Sexta-feira (6/2), hora do almoço: a forte resistência (tanto no Brasil como no exterior) à indicação de Aldemir Bendine para presidir a Petrobras levou alguns analistas a apostar na hipótese de que o Palácio do Planalto não poderia ter incorrido em tamanho erro.
Seria o truque do velho balão de ensaio: o atual presidente do Banco do Brasil seria, na verdade, o boi de piranha para saciar os mais indignados. Devidamente esfolado por críticos, o nome de Bendine seria então retirado em favor de outro candidato sempre citado na lista dos favoritos, também oriundo do setor público, também banqueiro e com uma folha-corrida sem qualquer interrogação: o economista Luciano Coutinho, presidente do BNDES.
No meio da tarde, precisamente às 15h22, a confirmação: o Batman salvador da Petrobras será o banqueiro do povo, o presidente do BB, Aldemir Bendine. O governo não admitia que a festa do 35º aniversário de fundação do PT fosse empanada por uma nova capitulação ao satânico mercado. A presença de Joaquim Levy no comando da economia já é um sapo suficientemente avantajado para ser engolido por um governo comprometido com programas assistenciais, antiprivatista e antimonetarista. E o anúncio foi feito durante o pregão numa clara demonstração de menosprezo pelo código bursátil.
Proposta imprudente
O PT vive o momento mais complicado da sua história, maior do que o dilema que precedeu a sua fundação: rachar a diversificada frente de oposição ao regime militar representada pelo PMDB e impregnada pelo mofo do peleguismo ou criar um partido dos trabalhadores novinho em folha, vigoroso, ético, moderno, respeitado até pelo patronato.

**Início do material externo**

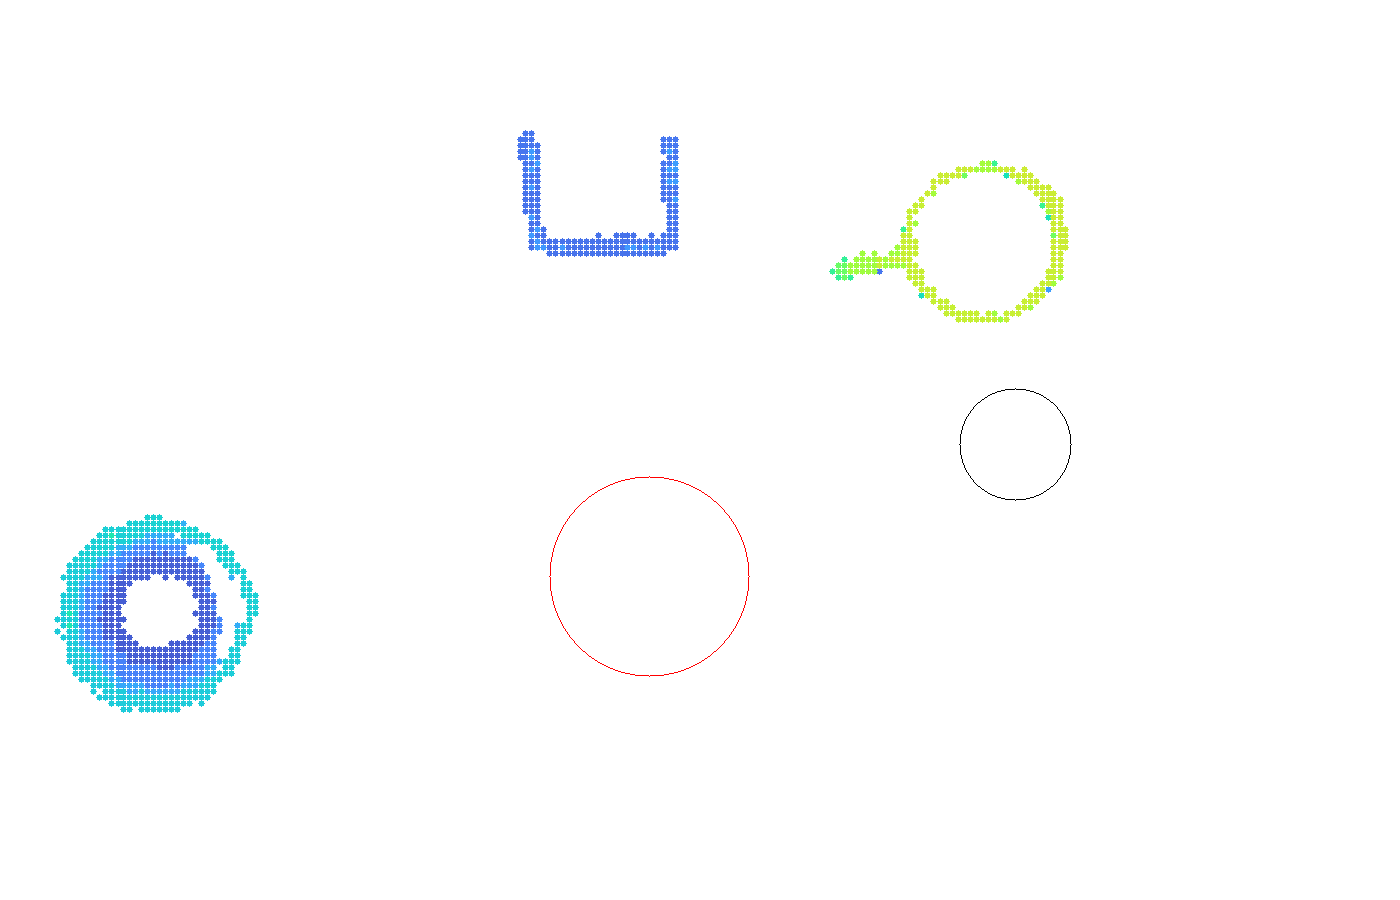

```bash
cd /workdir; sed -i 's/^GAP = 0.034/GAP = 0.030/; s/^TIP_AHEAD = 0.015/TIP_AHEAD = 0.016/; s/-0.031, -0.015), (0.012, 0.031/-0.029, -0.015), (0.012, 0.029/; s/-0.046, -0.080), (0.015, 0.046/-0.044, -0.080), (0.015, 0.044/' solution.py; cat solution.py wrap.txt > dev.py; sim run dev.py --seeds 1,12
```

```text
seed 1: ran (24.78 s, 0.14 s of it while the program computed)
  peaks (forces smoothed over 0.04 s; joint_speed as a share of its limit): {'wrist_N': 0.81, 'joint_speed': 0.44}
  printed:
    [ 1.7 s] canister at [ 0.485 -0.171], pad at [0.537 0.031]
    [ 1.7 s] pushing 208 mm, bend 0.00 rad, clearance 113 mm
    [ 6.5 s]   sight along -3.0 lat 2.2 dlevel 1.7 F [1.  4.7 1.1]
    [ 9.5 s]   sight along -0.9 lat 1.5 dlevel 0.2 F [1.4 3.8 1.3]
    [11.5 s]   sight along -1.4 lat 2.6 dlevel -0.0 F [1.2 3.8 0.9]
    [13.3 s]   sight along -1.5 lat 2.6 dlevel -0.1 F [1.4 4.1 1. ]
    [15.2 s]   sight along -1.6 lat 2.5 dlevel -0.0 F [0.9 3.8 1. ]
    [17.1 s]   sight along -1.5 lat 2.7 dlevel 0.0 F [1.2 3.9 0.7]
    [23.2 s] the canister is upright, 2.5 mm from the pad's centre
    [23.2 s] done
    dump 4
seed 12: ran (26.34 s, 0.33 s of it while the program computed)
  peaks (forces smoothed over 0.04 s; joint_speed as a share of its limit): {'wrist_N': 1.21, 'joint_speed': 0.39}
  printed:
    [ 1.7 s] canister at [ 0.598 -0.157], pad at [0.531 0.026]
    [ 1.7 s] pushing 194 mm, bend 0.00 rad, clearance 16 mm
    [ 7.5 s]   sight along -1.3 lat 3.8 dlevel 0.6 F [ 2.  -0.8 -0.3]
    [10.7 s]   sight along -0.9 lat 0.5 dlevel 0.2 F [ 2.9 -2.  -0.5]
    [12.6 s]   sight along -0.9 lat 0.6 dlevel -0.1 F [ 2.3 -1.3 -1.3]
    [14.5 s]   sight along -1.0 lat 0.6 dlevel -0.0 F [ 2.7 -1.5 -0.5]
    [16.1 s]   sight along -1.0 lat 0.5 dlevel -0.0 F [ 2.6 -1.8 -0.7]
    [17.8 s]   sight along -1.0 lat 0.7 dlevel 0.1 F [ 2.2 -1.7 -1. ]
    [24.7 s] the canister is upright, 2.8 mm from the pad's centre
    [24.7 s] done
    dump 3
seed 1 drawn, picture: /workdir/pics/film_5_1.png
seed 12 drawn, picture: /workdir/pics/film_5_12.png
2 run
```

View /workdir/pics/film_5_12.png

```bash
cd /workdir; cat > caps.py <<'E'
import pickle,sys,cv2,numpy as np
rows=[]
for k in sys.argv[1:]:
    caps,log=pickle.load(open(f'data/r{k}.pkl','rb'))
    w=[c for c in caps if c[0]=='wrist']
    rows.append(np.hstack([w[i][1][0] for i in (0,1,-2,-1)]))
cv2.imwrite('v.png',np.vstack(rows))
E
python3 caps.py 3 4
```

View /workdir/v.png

A escolha de Bendine não deixa de ser um ato de bravura. Depois de tanta perplexidade e vacilações, encostado nas cordas pelo incrível tsunami de denúncias de corrupção e incompetência na maior estatal da América Latina, só restou ao governo do PT encarar a adversidade. Sua bala de prata não poderia ser outra senão um mínimo de coerência – apegar-se aos seus valores e à sua mitologia. Sequer filiado ao partido, o quase desconhecido Aldemar Bendine tem um peso simbólico nada desprezível apesar dos embaraços recentes.
Em 2005, igualmente sitiado pelas revelações do mensalão, o presidente Lula refugou a ideia da refundação que considerava derrotista preferindo a tática malandra do “todos fazem e nós também” (caixa dois). Certo ou errado, pelo menos não colocou o cangote na guilhotina.

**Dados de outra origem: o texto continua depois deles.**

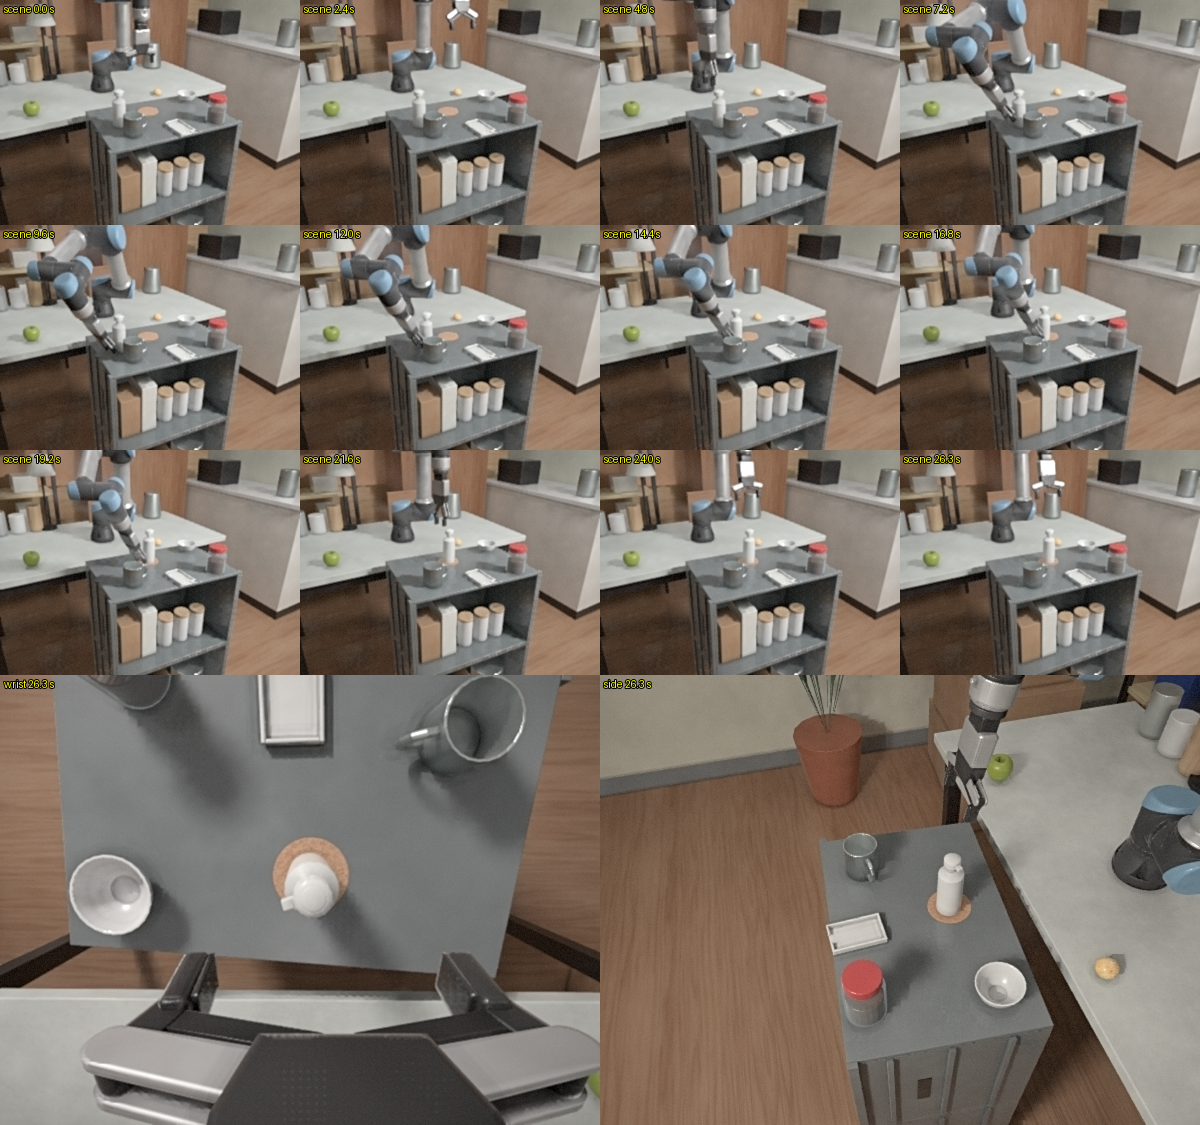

Uma década depois, com o flanco parlamentar visivelmente vulnerável graças à eleição de um desafeto cordial para presidir a Câmara e um ministério de nulidades que só produzirá aborrecimentos, a situação é mais dramática.
Sobretudo porque a oposição assanhada pela infiltração direitista agora joga mais pesado do que antes. Não foi prudente – sequer jornalisticamente justificada – a publicação pela Folha de S. Paulo, na terça-feira (3/2), do parecer do emérito jurista Ives Gandra Martins, reconhecidamente conservador e próximo aos velhos círculos militares, admitindo a legitimidade do impeachment presidencial.
Reforma política
O impeachment é um recurso constitucional, já havia sido lembrado quando a opinião pública levantou-se contra os desmandos do então presidente Fernando Collor de Mello, que preferiu renunciar. Nas atuais circunstâncias e desfraldado pela imprensa pode ser visto como provocação, desnecessária exacerbação dos setores petistas que esgoelam-se tentando provar o “golpismo” da mídia. Tipo de confronto que agora só agrava a tensão.
A sucessão de revelações sobre o descalabro na Petrobras tem vastas e profundas implicações econômicas, políticas e sociais. Não se trata de um escândalo de proporções inauditas, mas de algo maior e mais grave: estamos na iminência de uma catástrofe. E catástrofes evitam-se isolando suas causas, enfrentando cada uma com os recursos apropriados.
A nova diretoria da Petrobras é claramente interina – antes assim. O início das discussões sobre uma drástica reforma política permitirá que a diretoria definitiva possa agir num ambiente saneado, livre das armadilhas cujo desfecho é conhecido. Hora de dirigir com extremo cuidado. Nos dois sentidos.